We may not have had any kiddos who have received any scholarships, acceptance letters into their favorite University or even applied for community college, this year.

We don’t have anyone with straight A’s or perfect attendance.

But we do have…

A kiddo who stuck it out and graduated, after losing his privilege to live in our house, two months before the end of school. He may not be going college anywhere right yet, but he’s working and paying rent somewhere and has bought his own form of transportation; as unconventional as it may be. It’s his and he’s the one who purchased it!

We have a kiddo, after struggling with his grades all year, and especially his last semester; who looks like he was able to pull a minimum grade up at the very end to avoid summer school!

We have a kiddo who after years of being suspended once a year, has managed to not only keep his nose out of the front office for the whole year, but has also avoided D’s and F’s, for the first time since third grade. And is coming off his IEP in time for him to start high school!

We have a kiddo who has transferred schools last year. Not once this year has he been sent home for fighting, crying or leaving his classroom or campus. He also has not been a target for any bullying and the kicker…made Honor Roll for the first time ever, this last quarter!

Oh I’m not done!

We have a kiddo who struggled all year with D’s and F’s. We were concerned he wasn’t going to pass the fifth grade. Even being grounded from the Internet and video games for over half the school year, didn’t seem to be helping. Although, his last quarter grades may not have been all A’s and B’s, he still got all his F’s up to passing and will be entering the sixth grade next year!

Finally, we have a kiddo who may have never have struggled with any of her grades, ever. But has proven herself once again just how versatile and capable she really is. Last year she transferred schools with her brother to a much smaller classroom. I was actually concerned it would hurt her socially, however she made new friends, both inside and outside her class and has still made Honor Roll three out of the four quarters!

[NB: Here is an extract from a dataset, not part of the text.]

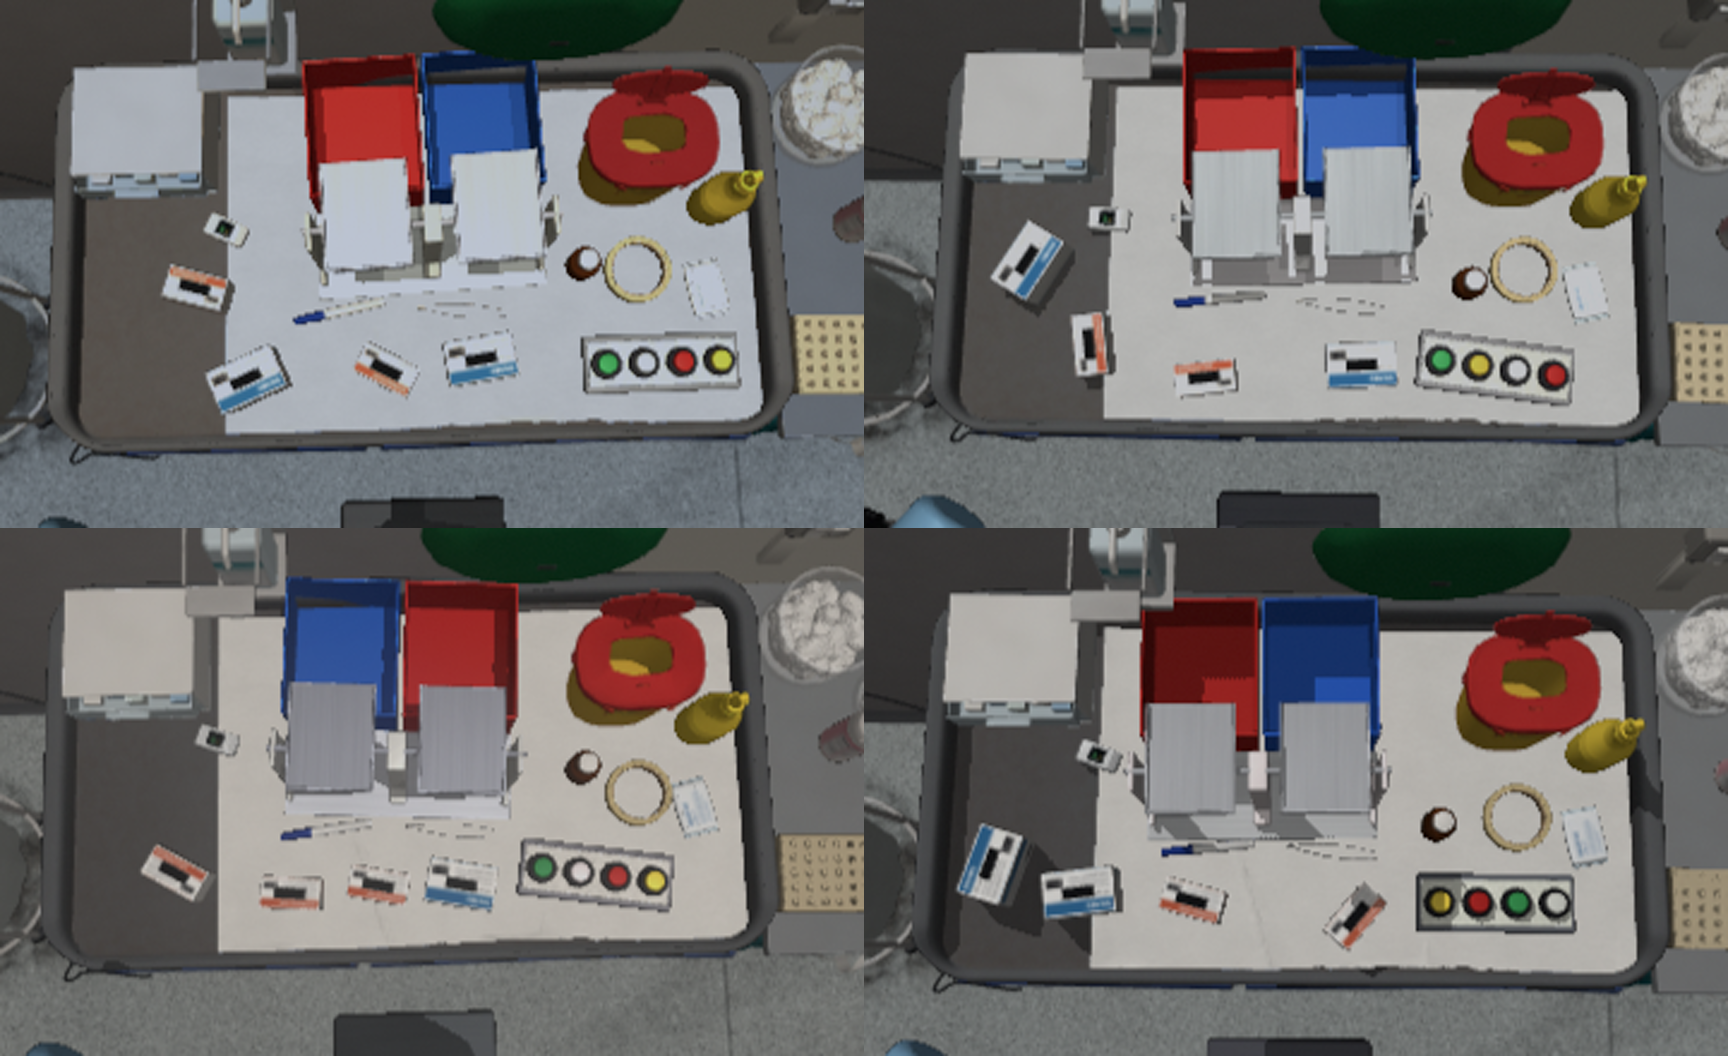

We don’t have any rocket scientists, obviously, when it comes to their education. But I still feel these kids have ROCKED the 2015-2016 school year!

And I don’t feel I have lowered my expectations for any of them at all, but have certainly changed them to match who they are.

It is amazing the amount of love that blooms and heart that swells, with just accepting who my kids are and what they are capable of doing.

I think we’re all looking forward to what next year can bring and to see how much farther they can go!

Singing Praises

It’s super late, or super early, actually. I need to be sleeping. We have a HUGE day tomorrow. It’s our Memorial Weekend BBQ, and we have so much to do, still.

But can I sing the praises of my Justice before I go to sleep?

This child, who I have fought with since his birth… The one I sent to live with his dad just six months ago… He is back and he has really, really turned into a fine young man.

Oh my gosh I love him so much.

So much time, so much energy, so much heartache has gone into his life. And today I see a young man I could only dream of.

He is bursting with personality. Those he let’s see him, love him. He is funny, and sarcastic, and loving.

Tonight, he took the M&Ms away from me, because he cares. He came out of his room and played with his sister’s friends. He let one of them show him up, in a game of string.

He laughed. He yelled. He continued to smart off, “What the fluff?” whenever he would get his hands tangled.

He was pleasant. He was friendly. He was happy.

I am blessed. I am grateful for such a gift as he. I am honored to watch him grow. I am in awe of the craftsmanship that lies within.

He is remarkable.

And not because of his grades. Not because of his behavior. Not because of his ability to take common, innocent nouns and sometimes verbs, and turn them into swear words.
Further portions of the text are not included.